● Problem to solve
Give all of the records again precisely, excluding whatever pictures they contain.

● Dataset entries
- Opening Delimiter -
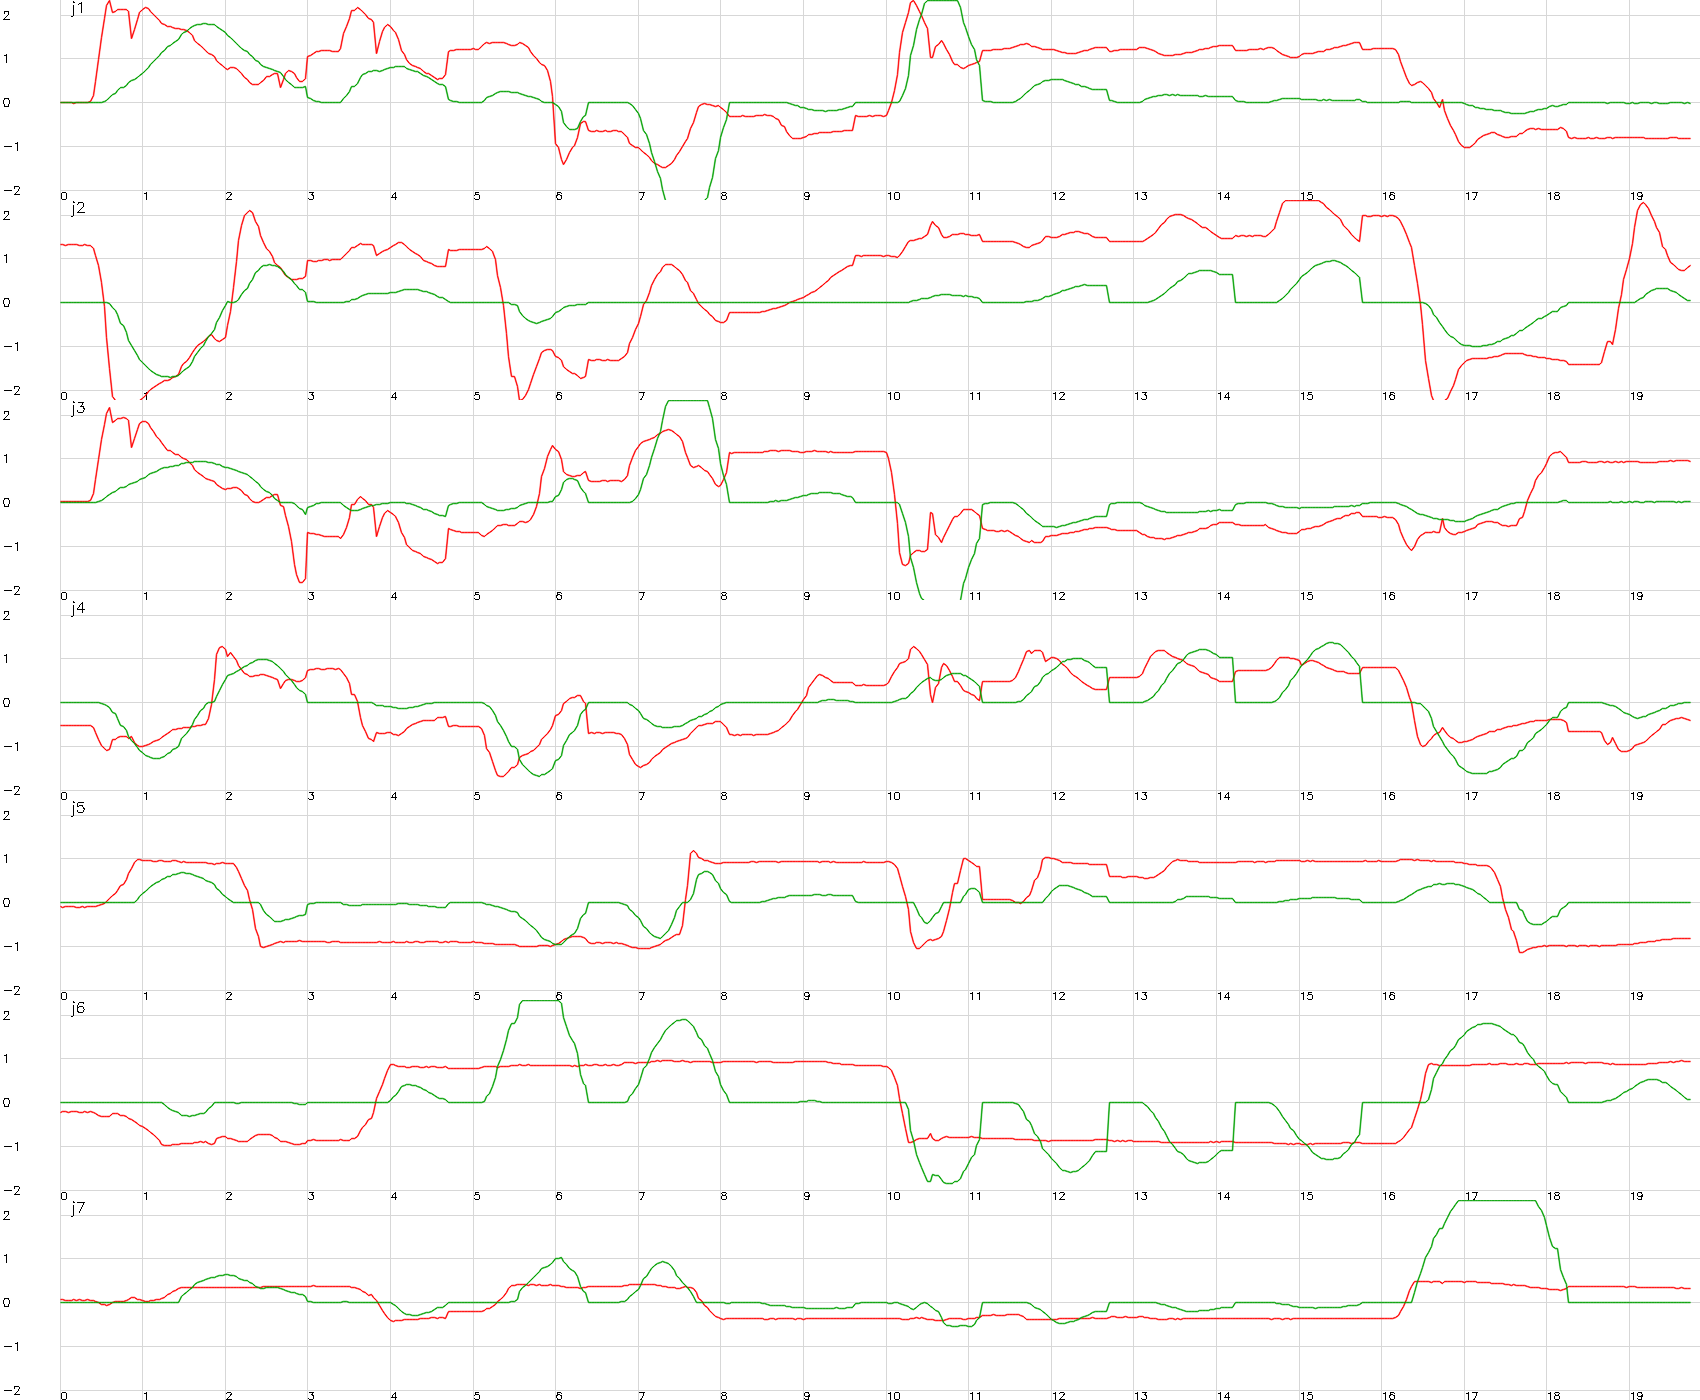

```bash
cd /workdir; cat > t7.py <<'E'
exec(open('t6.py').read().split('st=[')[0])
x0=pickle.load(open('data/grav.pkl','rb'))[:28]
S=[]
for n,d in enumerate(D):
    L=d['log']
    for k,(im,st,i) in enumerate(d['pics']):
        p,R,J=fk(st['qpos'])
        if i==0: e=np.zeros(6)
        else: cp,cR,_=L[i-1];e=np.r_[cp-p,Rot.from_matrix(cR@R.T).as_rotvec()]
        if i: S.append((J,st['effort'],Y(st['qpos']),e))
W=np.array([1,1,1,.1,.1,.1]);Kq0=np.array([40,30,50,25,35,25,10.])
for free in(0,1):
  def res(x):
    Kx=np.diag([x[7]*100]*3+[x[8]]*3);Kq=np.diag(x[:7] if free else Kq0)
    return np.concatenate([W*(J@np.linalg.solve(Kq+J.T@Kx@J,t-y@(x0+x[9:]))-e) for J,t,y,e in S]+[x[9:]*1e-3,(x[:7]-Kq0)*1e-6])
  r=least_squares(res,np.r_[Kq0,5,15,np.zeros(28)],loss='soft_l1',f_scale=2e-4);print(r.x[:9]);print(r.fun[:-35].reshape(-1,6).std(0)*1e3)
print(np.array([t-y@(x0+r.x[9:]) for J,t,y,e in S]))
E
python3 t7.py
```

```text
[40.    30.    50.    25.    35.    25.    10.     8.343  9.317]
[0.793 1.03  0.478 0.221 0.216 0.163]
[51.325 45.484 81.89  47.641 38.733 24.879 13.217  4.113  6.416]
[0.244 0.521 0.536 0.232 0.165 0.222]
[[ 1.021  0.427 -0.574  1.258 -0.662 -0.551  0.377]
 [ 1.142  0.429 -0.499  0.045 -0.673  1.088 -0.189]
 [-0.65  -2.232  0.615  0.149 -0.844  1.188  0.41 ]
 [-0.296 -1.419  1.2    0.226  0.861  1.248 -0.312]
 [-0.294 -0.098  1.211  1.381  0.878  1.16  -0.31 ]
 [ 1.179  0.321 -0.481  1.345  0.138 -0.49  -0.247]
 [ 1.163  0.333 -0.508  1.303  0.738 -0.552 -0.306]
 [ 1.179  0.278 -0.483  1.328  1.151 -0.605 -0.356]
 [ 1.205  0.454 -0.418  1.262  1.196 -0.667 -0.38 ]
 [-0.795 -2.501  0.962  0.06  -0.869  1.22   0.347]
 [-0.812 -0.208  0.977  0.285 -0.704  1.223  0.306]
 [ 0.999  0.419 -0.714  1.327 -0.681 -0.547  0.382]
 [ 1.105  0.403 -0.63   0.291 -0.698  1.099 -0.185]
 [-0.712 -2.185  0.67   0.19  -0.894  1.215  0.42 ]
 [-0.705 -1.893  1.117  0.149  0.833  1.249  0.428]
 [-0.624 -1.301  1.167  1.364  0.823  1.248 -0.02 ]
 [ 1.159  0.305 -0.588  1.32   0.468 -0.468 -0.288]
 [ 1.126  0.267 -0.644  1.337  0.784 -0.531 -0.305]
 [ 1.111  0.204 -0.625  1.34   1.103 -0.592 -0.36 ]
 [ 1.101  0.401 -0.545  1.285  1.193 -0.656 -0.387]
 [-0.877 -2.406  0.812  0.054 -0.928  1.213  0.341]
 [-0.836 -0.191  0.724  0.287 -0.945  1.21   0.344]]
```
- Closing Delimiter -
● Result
```bash
cd /workdir; cat > t7.py <<'E'
exec(open('t6.py').read().split('st=[')[0])
x0=pickle.load(open('data/grav.pkl','rb'))[:28]
S=[]
for n,d in enumerate(D):
    L=d['log']
    for k,(im,st,i) in enumerate(d['pics']):
        p,R,J=fk(st['qpos'])
        if i==0: e=np.zeros(6)
        else: cp,cR,_=L[i-1];e=np.r_[cp-p,Rot.from_matrix(cR@R.T).as_rotvec()]
        if i: S.append((J,st['effort'],Y(st['qpos']),e))
W=np.array([1,1,1,.1,.1,.1]);Kq0=np.array([40,30,50,25,35,25,10.])
for free in(0,1):
  def res(x):
    Kx=np.diag([x[7]*100]*3+[x[8]]*3);Kq=np.diag(x[:7] if free else Kq0)
    return np.concatenate([W*(J@np.linalg.solve(Kq+J.T@Kx@J,t-y@(x0+x[9:]))-e) for J,t,y,e in S]+[x[9:]*1e-3,(x[:7]-Kq0)*1e-6])
  r=least_squares(res,np.r_[Kq0,5,15,np.zeros(28)],loss='soft_l1',f_scale=2e-4);print(r.x[:9]);print(r.fun[:-35].reshape(-1,6).std(0)*1e3)
print(np.array([t-y@(x0+r.x[9:]) for J,t,y,e in S]))
E
python3 t7.py
```

```text
[40.    30.    50.    25.    35.    25.    10.     8.343  9.317]
[0.793 1.03  0.478 0.221 0.216 0.163]
[51.325 45.484 81.89  47.641 38.733 24.879 13.217  4.113  6.416]
[0.244 0.521 0.536 0.232 0.165 0.222]
[[ 1.021  0.427 -0.574  1.258 -0.662 -0.551  0.377]
 [ 1.142  0.429 -0.499  0.045 -0.673  1.088 -0.189]
 [-0.65  -2.232  0.615  0.149 -0.844  1.188  0.41 ]
 [-0.296 -1.419  1.2    0.226  0.861  1.248 -0.312]
 [-0.294 -0.098  1.211  1.381  0.878  1.16  -0.31 ]
 [ 1.179  0.321 -0.481  1.345  0.138 -0.49  -0.247]
 [ 1.163  0.333 -0.508  1.303  0.738 -0.552 -0.306]
 [ 1.179  0.278 -0.483  1.328  1.151 -0.605 -0.356]
 [ 1.205  0.454 -0.418  1.262  1.196 -0.667 -0.38 ]
 [-0.795 -2.501  0.962  0.06  -0.869  1.22   0.347]
 [-0.812 -0.208  0.977  0.285 -0.704  1.223  0.306]
 [ 0.999  0.419 -0.714  1.327 -0.681 -0.547  0.382]
 [ 1.105  0.403 -0.63   0.291 -0.698  1.099 -0.185]
 [-0.712 -2.185  0.67   0.19  -0.894  1.215  0.42 ]
 [-0.705 -1.893  1.117  0.149  0.833  1.249  0.428]
 [-0.624 -1.301  1.167  1.364  0.823  1.248 -0.02 ]
 [ 1.159  0.305 -0.588  1.32   0.468 -0.468 -0.288]
 [ 1.126  0.267 -0.644  1.337  0.784 -0.531 -0.305]
 [ 1.111  0.204 -0.625  1.34   1.103 -0.592 -0.36 ]
 [ 1.101  0.401 -0.545  1.285  1.193 -0.656 -0.387]
 [-0.877 -2.406  0.812  0.054 -0.928  1.213  0.341]
 [-0.836 -0.191  0.724  0.287 -0.945  1.21   0.344]]
```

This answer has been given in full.